Senin, 18 April 2011

This is Chapter 9 of The Future Does Not Compute: Transcending the Machines in Our Midst, by Stephen L. Talbott. Copyright 1995 O'Reilly & Associates. All rights reserved. You may freely redistribute this chapter in its entirety for noncommercial purposes. For information about the author's online newsletter, NETFUTURE: Technology and Human Responsibility, see http://www.netfuture.org/.
Referring to our wired planet as a "global village" makes about as much sense as calling multinational companies "global craft shops": it works fine so long as you attach meaning only to the first word of the phrase. In the case of "global village," however, nearly all the emotional freight is delivered by the second word. Given how few of us can claim any direct experience of a traditional village culture, one wonders what it is we're really saying.
No one can doubt that the world's wiring reflects the imperatives of business. To a first approximation, the global village is the global "craft shop" -- which only adds to the perplexity, since the patterns of community we have built into our corporations are not widely felt to be villagelike.

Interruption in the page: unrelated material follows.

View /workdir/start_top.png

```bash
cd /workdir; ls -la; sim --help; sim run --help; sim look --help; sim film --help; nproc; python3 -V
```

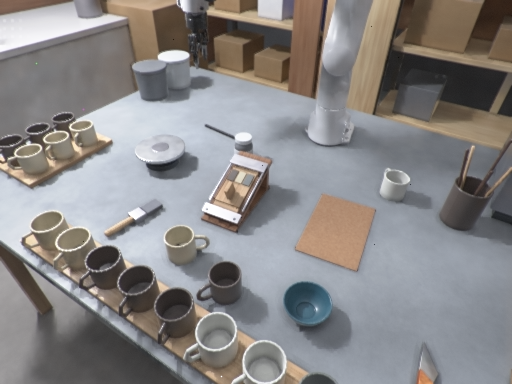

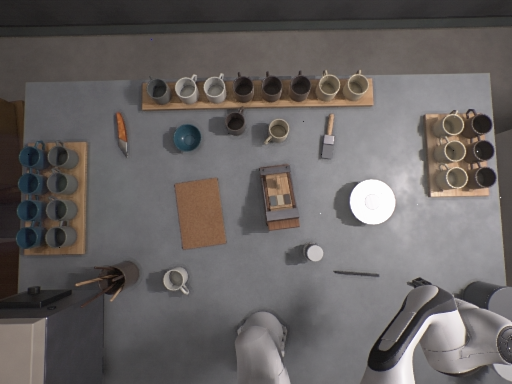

On the other hand, we have fed for some years now on certain images of electronic, transnational, people-to-people contact. A few well- publicized faxes and Internet messages from Tienanmen Square and coup-threatened Russia greatly encouraged our already eager sentiments. Somehow we can't help ourselves: all this opportunity to pass messages around just must lead to an era of peace and neighborly understanding. At the very least, we cannot deny that the communication itself is a good thing!
There are strange juxtapositions here. Many of those societies in which the village has until now remained central -- societies where networking is as easy as saying hello to a neighbor -- are busily dissolving themselves in the cauldron of their own unrepressed fury, villager pitted mercilessly against villager. Surely this is not the community we wish to globalize! Where then, one asks, is our model? Perhaps it is merely a ghastly sense for the ironic that prompts us to hail the birth of the global village just as villages around the world are self-destructing. But the unwelcome thought nags: could it be that what we so eagerly embrace, unawares, are the powers of dissolution themselves?